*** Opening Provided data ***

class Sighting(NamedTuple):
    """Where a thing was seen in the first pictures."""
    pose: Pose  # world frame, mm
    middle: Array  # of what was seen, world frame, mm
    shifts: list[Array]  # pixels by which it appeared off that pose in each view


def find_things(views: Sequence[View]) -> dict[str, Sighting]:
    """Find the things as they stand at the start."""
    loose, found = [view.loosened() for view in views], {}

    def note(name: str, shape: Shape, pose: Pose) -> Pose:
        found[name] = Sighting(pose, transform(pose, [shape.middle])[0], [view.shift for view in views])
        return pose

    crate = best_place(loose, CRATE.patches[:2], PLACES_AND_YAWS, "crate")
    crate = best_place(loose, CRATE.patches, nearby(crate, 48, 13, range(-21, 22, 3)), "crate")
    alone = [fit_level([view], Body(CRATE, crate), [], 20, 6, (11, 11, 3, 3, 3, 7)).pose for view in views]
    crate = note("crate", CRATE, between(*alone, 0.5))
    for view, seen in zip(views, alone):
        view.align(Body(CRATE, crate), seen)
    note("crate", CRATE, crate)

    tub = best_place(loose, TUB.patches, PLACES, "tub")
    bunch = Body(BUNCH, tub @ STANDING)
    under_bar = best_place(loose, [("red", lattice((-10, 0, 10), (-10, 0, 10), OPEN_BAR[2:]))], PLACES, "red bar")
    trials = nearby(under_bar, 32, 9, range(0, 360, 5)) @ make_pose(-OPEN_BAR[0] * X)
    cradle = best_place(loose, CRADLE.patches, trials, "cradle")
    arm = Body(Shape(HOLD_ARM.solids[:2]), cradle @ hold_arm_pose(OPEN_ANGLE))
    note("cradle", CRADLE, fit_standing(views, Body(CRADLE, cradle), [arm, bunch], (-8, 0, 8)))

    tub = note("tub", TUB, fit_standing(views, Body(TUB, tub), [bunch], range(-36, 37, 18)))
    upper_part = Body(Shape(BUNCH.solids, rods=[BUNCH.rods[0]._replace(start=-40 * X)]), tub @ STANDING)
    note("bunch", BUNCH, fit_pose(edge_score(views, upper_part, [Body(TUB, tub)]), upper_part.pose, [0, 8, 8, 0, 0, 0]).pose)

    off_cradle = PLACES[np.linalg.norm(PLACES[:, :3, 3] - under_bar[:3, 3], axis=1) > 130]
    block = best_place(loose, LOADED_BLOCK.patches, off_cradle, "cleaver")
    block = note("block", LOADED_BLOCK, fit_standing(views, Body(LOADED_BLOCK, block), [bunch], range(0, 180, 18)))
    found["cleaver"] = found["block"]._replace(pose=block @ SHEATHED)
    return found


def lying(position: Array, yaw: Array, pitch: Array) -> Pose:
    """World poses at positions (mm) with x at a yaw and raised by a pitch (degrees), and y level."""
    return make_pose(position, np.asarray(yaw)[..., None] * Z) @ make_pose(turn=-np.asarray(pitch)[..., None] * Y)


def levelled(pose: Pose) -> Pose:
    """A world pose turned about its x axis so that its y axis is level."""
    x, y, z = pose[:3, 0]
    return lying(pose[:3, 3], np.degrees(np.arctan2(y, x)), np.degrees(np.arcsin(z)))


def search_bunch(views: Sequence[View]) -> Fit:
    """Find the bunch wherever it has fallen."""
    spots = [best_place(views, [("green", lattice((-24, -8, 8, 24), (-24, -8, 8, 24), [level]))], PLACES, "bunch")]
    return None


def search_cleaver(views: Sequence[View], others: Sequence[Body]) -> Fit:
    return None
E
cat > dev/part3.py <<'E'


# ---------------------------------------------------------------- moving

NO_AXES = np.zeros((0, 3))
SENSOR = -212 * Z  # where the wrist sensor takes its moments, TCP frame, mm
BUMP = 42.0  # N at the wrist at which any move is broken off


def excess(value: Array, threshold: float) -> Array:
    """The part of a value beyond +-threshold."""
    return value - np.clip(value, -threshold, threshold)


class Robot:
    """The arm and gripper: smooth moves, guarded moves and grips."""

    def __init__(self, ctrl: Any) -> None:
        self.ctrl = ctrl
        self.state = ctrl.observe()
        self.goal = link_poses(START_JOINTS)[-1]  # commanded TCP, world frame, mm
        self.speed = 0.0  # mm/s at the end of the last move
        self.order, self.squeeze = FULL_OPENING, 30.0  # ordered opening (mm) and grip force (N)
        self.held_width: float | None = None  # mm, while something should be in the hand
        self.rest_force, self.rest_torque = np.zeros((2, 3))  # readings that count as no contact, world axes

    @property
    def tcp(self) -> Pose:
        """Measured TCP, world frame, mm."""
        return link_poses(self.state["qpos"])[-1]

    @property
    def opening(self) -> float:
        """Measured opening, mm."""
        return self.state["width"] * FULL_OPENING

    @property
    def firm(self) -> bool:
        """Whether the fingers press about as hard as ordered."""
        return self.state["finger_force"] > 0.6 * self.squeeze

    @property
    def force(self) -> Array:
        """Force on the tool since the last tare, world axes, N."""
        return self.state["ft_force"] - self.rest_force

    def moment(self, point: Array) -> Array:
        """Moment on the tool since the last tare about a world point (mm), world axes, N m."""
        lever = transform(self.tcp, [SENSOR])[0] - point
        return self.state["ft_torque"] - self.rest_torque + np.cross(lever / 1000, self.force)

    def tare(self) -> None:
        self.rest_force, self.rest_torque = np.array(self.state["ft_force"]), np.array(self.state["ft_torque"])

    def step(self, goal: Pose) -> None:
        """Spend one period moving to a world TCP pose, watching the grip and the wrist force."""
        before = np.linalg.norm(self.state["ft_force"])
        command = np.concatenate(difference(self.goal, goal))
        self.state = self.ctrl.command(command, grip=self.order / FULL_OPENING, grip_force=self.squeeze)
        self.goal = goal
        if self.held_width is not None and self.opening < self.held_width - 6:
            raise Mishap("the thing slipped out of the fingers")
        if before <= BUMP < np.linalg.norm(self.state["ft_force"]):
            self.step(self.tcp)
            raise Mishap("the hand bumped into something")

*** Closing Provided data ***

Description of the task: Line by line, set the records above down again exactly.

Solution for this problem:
class Sighting(NamedTuple):
    """Where a thing was seen in the first pictures."""
    pose: Pose  # world frame, mm
    middle: Array  # of what was seen, world frame, mm
    shifts: list[Array]  # pixels by which it appeared off that pose in each view


def find_things(views: Sequence[View]) -> dict[str, Sighting]:
    """Find the things as they stand at the start."""
    loose, found = [view.loosened() for view in views], {}

    def note(name: str, shape: Shape, pose: Pose) -> Pose:
        found[name] = Sighting(pose, transform(pose, [shape.middle])[0], [view.shift for view in views])
        return pose

    crate = best_place(loose, CRATE.patches[:2], PLACES_AND_YAWS, "crate")
    crate = best_place(loose, CRATE.patches, nearby(crate, 48, 13, range(-21, 22, 3)), "crate")
    alone = [fit_level([view], Body(CRATE, crate), [], 20, 6, (11, 11, 3, 3, 3, 7)).pose for view in views]
    crate = note("crate", CRATE, between(*alone, 0.5))
    for view, seen in zip(views, alone):
        view.align(Body(CRATE, crate), seen)
    note("crate", CRATE, crate)

    tub = best_place(loose, TUB.patches, PLACES, "tub")
    bunch = Body(BUNCH, tub @ STANDING)
    under_bar = best_place(loose, [("red", lattice((-10, 0, 10), (-10, 0, 10), OPEN_BAR[2:]))], PLACES, "red bar")
    trials = nearby(under_bar, 32, 9, range(0, 360, 5)) @ make_pose(-OPEN_BAR[0] * X)
    cradle = best_place(loose, CRADLE.patches, trials, "cradle")
    arm = Body(Shape(HOLD_ARM.solids[:2]), cradle @ hold_arm_pose(OPEN_ANGLE))
    note("cradle", CRADLE, fit_standing(views, Body(CRADLE, cradle), [arm, bunch], (-8, 0, 8)))

    tub = note("tub", TUB, fit_standing(views, Body(TUB, tub), [bunch], range(-36, 37, 18)))
    upper_part = Body(Shape(BUNCH.solids, rods=[BUNCH.rods[0]._replace(start=-40 * X)]), tub @ STANDING)
    note("bunch", BUNCH, fit_pose(edge_score(views, upper_part, [Body(TUB, tub)]), upper_part.pose, [0, 8, 8, 0, 0, 0]).pose)

    off_cradle = PLACES[np.linalg.norm(PLACES[:, :3, 3] - under_bar[:3, 3], axis=1) > 130]
    block = best_place(loose, LOADED_BLOCK.patches, off_cradle, "cleaver")
    block = note("block", LOADED_BLOCK, fit_standing(views, Body(LOADED_BLOCK, block), [bunch], range(0, 180, 18)))
    found["cleaver"] = found["block"]._replace(pose=block @ SHEATHED)
    return found


def lying(position: Array, yaw: Array, pitch: Array) -> Pose:
    """World poses at positions (mm) with x at a yaw and raised by a pitch (degrees), and y level."""
    return make_pose(position, np.asarray(yaw)[..., None] * Z) @ make_pose(turn=-np.asarray(pitch)[..., None] * Y)


def levelled(pose: Pose) -> Pose:
    """A world pose turned about its x axis so that its y axis is level."""
    x, y, z = pose[:3, 0]
    return lying(pose[:3, 3], np.degrees(np.arctan2(y, x)), np.degrees(np.arcsin(z)))


def search_bunch(views: Sequence[View]) -> Fit:
    """Find the bunch wherever it has fallen."""
    spots = [best_place(views, [("green", lattice((-24, -8, 8, 24), (-24, -8, 8, 24), [level]))], PLACES, "bunch")]
    return None


def search_cleaver(views: Sequence[View], others: Sequence[Body]) -> Fit:
    return None
E
cat > dev/part3.py <<'E'


# ---------------------------------------------------------------- moving

NO_AXES = np.zeros((0, 3))
SENSOR = -212 * Z  # where the wrist sensor takes its moments, TCP frame, mm
BUMP = 42.0  # N at the wrist at which any move is broken off


def excess(value: Array, threshold: float) -> Array:
    """The part of a value beyond +-threshold."""
    return value - np.clip(value, -threshold, threshold)


class Robot:
    """The arm and gripper: smooth moves, guarded moves and grips."""

    def __init__(self, ctrl: Any) -> None:
        self.ctrl = ctrl
        self.state = ctrl.observe()
        self.goal = link_poses(START_JOINTS)[-1]  # commanded TCP, world frame, mm
        self.speed = 0.0  # mm/s at the end of the last move
        self.order, self.squeeze = FULL_OPENING, 30.0  # ordered opening (mm) and grip force (N)
        self.held_width: float | None = None  # mm, while something should be in the hand
        self.rest_force, self.rest_torque = np.zeros((2, 3))  # readings that count as no contact, world axes

    @property
    def tcp(self) -> Pose:
        """Measured TCP, world frame, mm."""
        return link_poses(self.state["qpos"])[-1]

    @property
    def opening(self) -> float:
        """Measured opening, mm."""
        return self.state["width"] * FULL_OPENING

    @property
    def firm(self) -> bool:
        """Whether the fingers press about as hard as ordered."""
        return self.state["finger_force"] > 0.6 * self.squeeze

    @property
    def force(self) -> Array:
        """Force on the tool since the last tare, world axes, N."""
        return self.state["ft_force"] - self.rest_force

    def moment(self, point: Array) -> Array:
        """Moment on the tool since the last tare about a world point (mm), world axes, N m."""
        lever = transform(self.tcp, [SENSOR])[0] - point
        return self.state["ft_torque"] - self.rest_torque + np.cross(lever / 1000, self.force)

    def tare(self) -> None:
        self.rest_force, self.rest_torque = np.array(self.state["ft_force"]), np.array(self.state["ft_torque"])

    def step(self, goal: Pose) -> None:
        """Spend one period moving to a world TCP pose, watching the grip and the wrist force."""
        before = np.linalg.norm(self.state["ft_force"])
        command = np.concatenate(difference(self.goal, goal))
        self.state = self.ctrl.command(command, grip=self.order / FULL_OPENING, grip_force=self.squeeze)
        self.goal = goal
        if self.held_width is not None and self.opening < self.held_width - 6:
            raise Mishap("the thing slipped out of the fingers")
        if before <= BUMP < np.linalg.norm(self.state["ft_force"]):
            self.step(self.tcp)
            raise Mishap("the hand bumped into something")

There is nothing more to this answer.